Nos agriculteurs doivent être entendus

En France, 100.000 exploitations agricoles et un million de vaches disparues en 10 ans, tous les 2 jours un exploitant se suicide. Trop de normes, trop de contraintes coûteuses pour au final des exploitations qui ne sont et qui ne peuvent plus être rentables. Nous devons soutenir ces petits exploitants qui travaillent très dur, qui nous nourrissent encore, perpétuent les traditions locales et entretiennent nos territoires.

Territoires et République a déjà pris position en faveur d’un retrait de tous les accords de libre-échange dont le MERCOSUR du volet agricole.

Sur le terrain quelles sont actuellement les contraintes inacceptables qui doivent faire l’objet de réformes : nous avons les contrôles et autres mises aux normes aberrantes. Des abattoirs locaux qui disparaissent ou ne sont plus accessibles. Des méthodes qui criminalisent les petits exploitants qui doivent être assouplies. Des mises aux normes insensées qui doivent être tout simplement abolies. Sur le terrain, nous demandons plus de bon sens et d’accompagnement, plutôt que des sanctions et des mises en demeure.

D’ailleurs, certaines normes imposées à l’exportation, comme celles concernant le lait pasteurisé pour la plupart des pays européens ne sont pas compréhensibles du point de vue sanitaire.
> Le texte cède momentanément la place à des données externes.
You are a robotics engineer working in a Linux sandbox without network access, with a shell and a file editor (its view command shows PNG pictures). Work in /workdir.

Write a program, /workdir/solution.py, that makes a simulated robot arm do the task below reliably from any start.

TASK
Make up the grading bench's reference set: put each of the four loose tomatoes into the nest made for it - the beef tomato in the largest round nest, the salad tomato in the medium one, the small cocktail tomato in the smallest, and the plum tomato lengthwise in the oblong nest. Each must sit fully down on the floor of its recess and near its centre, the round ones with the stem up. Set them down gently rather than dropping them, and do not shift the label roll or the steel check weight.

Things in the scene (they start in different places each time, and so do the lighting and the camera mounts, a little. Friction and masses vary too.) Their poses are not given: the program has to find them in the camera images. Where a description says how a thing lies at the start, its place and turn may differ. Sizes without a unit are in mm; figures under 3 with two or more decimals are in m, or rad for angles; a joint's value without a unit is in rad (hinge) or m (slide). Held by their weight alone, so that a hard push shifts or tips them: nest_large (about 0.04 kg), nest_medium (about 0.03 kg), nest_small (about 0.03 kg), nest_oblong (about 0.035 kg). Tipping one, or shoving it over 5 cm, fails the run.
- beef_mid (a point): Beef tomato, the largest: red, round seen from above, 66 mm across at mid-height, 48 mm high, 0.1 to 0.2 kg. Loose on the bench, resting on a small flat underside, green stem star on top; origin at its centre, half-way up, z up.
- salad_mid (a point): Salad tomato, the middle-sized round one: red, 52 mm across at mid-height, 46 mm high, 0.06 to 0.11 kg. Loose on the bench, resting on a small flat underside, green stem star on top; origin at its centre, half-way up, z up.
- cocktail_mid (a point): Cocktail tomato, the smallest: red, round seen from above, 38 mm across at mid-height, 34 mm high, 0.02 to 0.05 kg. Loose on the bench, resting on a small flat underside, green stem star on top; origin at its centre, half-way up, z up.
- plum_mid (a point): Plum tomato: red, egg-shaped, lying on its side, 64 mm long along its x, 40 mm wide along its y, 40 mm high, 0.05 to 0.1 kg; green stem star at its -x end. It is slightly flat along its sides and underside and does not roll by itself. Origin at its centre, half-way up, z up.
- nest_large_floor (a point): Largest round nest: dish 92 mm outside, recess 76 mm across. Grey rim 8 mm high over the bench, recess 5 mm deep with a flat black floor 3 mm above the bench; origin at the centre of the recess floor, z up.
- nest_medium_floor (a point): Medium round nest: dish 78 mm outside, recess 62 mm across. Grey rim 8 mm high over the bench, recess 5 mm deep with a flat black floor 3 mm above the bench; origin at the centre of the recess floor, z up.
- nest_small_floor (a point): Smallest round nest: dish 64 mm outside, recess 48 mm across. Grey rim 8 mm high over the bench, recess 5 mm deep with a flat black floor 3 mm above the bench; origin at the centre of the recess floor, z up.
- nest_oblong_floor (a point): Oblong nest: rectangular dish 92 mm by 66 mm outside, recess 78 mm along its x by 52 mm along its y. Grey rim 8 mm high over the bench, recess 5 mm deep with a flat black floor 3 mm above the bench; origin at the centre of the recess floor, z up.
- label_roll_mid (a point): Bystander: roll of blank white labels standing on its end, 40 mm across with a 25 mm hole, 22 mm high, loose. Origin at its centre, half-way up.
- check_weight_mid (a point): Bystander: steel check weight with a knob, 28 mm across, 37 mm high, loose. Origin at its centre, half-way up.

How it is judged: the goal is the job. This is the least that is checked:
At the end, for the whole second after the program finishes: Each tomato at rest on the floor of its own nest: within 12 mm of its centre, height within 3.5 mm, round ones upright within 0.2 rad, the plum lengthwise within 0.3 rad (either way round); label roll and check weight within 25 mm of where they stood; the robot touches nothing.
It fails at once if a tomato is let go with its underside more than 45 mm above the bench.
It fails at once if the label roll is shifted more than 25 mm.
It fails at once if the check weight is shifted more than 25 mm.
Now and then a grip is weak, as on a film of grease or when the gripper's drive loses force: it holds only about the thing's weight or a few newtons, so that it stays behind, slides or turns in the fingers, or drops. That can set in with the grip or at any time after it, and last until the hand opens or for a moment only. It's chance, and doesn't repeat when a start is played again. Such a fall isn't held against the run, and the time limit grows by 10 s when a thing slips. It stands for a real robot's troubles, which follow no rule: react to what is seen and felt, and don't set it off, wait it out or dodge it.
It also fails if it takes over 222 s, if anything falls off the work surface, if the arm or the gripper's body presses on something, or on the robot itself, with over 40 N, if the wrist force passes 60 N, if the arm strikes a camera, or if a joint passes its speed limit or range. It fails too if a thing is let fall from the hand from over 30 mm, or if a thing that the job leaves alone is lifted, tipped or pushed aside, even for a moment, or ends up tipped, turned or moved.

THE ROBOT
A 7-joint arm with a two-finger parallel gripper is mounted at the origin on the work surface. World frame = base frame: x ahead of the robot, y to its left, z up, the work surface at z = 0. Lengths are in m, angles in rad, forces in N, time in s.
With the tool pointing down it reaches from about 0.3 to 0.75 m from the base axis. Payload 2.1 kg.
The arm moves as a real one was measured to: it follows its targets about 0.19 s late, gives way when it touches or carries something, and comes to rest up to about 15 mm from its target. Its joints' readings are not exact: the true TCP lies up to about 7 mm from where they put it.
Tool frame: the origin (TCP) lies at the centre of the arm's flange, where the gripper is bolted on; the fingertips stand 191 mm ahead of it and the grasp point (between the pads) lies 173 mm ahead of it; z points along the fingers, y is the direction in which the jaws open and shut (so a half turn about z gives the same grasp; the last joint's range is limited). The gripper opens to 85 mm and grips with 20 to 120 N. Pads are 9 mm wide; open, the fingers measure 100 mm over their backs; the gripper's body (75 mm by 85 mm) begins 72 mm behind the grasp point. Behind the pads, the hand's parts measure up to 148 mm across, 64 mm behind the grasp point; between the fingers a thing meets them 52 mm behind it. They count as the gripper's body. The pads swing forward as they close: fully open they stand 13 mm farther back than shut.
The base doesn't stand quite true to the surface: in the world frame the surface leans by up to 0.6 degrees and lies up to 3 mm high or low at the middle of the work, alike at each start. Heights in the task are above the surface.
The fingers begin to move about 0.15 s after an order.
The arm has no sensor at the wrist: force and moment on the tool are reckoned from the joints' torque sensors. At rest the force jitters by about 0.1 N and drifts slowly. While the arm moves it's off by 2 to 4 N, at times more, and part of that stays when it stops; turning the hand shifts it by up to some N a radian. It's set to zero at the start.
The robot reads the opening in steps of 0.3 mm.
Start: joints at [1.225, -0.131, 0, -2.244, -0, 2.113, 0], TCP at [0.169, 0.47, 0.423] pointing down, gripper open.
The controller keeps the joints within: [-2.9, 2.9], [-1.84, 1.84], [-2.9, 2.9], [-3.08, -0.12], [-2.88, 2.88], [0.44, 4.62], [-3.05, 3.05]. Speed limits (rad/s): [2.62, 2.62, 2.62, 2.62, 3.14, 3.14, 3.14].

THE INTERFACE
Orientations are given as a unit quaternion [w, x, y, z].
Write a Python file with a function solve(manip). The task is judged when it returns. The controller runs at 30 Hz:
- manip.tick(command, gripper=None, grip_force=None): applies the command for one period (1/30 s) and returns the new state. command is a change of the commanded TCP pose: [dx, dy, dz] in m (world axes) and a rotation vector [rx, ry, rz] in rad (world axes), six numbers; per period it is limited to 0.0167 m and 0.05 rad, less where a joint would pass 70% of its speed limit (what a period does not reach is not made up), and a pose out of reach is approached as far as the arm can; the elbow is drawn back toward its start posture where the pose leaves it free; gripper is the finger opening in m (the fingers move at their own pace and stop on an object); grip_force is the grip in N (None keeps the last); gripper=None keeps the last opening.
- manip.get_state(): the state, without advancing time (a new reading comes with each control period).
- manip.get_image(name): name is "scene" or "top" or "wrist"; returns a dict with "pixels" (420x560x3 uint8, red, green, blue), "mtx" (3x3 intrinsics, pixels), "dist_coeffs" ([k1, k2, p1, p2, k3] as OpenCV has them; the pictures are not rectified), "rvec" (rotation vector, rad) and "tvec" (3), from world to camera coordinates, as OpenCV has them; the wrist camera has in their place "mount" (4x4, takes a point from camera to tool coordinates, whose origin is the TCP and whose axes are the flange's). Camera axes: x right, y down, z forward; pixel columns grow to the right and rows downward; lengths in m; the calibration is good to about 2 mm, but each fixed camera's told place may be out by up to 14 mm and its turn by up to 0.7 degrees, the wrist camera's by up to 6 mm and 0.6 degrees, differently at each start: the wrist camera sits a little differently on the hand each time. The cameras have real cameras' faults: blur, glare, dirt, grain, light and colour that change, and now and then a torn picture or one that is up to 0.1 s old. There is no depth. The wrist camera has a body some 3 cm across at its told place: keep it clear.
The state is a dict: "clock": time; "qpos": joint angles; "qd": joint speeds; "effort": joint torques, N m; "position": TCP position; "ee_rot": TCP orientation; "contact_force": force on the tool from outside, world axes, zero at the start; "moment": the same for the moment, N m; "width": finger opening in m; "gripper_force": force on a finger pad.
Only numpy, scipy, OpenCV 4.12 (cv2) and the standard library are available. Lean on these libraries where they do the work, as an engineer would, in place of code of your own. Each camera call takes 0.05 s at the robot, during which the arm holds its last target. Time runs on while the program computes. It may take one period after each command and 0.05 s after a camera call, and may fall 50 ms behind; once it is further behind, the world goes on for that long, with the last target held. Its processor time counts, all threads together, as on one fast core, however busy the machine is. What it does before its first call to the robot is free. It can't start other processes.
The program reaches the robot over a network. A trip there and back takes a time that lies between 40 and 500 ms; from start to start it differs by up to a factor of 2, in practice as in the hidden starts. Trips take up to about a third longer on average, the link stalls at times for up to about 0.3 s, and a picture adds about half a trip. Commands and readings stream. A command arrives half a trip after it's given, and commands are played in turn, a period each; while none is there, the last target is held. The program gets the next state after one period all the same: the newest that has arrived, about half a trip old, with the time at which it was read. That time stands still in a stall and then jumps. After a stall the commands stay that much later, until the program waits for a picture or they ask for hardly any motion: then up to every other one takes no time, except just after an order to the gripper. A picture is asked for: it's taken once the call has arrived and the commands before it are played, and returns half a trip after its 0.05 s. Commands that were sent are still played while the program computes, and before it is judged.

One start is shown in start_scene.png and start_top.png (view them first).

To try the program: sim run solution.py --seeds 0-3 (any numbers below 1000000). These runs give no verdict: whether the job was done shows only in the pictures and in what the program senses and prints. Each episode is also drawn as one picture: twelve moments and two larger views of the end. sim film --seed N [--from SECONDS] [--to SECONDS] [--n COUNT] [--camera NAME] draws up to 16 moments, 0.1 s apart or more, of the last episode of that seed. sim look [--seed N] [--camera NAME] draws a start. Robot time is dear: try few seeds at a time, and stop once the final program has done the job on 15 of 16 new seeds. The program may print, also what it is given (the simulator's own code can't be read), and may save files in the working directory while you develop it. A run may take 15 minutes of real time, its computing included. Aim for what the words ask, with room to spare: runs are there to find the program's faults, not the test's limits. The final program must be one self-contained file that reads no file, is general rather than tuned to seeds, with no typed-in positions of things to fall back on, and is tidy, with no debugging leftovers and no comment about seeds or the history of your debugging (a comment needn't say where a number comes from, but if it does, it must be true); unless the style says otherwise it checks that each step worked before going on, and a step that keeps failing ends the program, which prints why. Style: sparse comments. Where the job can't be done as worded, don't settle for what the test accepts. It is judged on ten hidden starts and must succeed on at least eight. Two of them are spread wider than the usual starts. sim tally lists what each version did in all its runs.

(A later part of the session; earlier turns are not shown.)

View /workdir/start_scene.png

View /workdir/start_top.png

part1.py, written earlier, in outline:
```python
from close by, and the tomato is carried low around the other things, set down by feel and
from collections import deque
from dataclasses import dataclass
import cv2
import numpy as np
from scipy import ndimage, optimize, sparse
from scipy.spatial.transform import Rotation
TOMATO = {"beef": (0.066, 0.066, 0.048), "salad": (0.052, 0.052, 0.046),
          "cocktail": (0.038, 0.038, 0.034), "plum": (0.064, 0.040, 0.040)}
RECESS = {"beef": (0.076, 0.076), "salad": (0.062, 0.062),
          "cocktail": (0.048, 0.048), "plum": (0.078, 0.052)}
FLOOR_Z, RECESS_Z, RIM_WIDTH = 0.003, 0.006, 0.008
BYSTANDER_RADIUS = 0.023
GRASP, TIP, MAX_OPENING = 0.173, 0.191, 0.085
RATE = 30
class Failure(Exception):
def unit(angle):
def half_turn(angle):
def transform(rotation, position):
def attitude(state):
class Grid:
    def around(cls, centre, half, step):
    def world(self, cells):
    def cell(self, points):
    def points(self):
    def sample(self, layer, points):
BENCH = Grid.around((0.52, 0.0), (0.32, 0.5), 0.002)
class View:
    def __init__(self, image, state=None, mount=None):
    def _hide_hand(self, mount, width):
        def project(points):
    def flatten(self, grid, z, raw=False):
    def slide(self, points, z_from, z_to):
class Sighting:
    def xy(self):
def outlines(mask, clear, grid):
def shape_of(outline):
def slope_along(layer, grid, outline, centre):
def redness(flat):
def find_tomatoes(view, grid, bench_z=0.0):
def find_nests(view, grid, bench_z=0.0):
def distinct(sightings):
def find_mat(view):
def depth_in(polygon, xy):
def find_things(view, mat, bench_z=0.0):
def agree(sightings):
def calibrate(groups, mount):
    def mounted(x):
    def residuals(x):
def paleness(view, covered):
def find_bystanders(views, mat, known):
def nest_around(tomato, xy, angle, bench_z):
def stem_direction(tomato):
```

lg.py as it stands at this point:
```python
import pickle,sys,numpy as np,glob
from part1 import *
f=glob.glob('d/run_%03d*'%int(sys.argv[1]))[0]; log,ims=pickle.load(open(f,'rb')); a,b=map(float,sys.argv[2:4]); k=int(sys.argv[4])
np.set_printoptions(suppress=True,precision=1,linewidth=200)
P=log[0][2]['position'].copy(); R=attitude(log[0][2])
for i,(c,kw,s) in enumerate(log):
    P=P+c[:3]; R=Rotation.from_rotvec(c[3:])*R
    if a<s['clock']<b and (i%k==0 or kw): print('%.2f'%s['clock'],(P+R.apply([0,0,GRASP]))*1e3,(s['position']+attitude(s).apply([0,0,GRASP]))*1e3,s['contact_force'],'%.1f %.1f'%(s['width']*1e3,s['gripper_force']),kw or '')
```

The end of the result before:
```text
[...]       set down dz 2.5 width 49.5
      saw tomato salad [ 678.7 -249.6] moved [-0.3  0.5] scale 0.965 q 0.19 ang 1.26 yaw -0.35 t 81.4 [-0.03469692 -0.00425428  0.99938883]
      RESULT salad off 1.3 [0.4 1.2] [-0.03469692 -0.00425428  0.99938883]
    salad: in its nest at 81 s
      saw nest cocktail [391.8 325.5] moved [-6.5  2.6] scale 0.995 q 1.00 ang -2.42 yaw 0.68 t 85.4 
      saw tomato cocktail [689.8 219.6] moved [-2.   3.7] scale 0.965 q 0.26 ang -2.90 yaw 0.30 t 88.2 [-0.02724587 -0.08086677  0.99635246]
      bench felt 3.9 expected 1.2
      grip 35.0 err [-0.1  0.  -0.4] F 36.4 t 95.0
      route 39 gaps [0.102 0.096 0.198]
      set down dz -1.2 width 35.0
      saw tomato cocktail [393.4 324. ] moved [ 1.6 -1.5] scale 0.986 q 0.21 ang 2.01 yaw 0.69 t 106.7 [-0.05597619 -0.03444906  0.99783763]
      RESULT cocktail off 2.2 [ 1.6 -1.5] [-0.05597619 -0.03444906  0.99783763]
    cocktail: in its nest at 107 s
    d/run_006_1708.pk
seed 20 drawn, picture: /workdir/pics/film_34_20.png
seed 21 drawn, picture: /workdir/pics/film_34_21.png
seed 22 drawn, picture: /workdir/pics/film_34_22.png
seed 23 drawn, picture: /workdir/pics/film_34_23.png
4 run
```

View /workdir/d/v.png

Il faudrait y remédier.

En cas de maladies contagieuses telles que la brucellose (qui peut être soignée) ou bien actuellement la dermatose nodulaire, nous nous opposons aux abattages systématiques de troupeaux entiers. Nous demandons la mise en place de procédures de mise en quarantaine avec un suivi vétérinaire, une stratégie qui serait amplement suffisante et plus respectueuse des animaux et des hommes.

Le problème de la non disponibilité voire la pénurie de vétérinaires pour ce secteur (moins rentable pour le praticien) est scandaleux. Des mesures doivent être prises pour lever ce problème de vigilance sanitaire.

Les problèmes liés à la sécheresse, outre le fait que nous ne disposons que de 12 Canadairs pour toute la France alors qu’il en faudrait trois fois plus, posent de plus en plus de difficultés aux producteurs qui ne savent plus comment irriguer leurs terres. Les condamnations récentes à 1,5 millions d’euros de 9 agriculteurs de Charente-Maritime pour avoir utilisé des retenues d’eau font trembler le secteur. Comment en sommes-nous arrivés à de telles situations ? Un manque d’écoute et d’adaptation réglementaire à l’évolution du secteur agricole qui n’intéresse plus personne depuis de très longtemps. Nous devons changer notre approche et travailler plus étroitement afin de mettre en place des solutions pérennes et respectueuses de la vie locale. L’exemple du sud de l’Ardèche où des prélèvements dans le Rhône permettraient d’irriguer toutes les terres en totale autonomie n’attend que les autorisations.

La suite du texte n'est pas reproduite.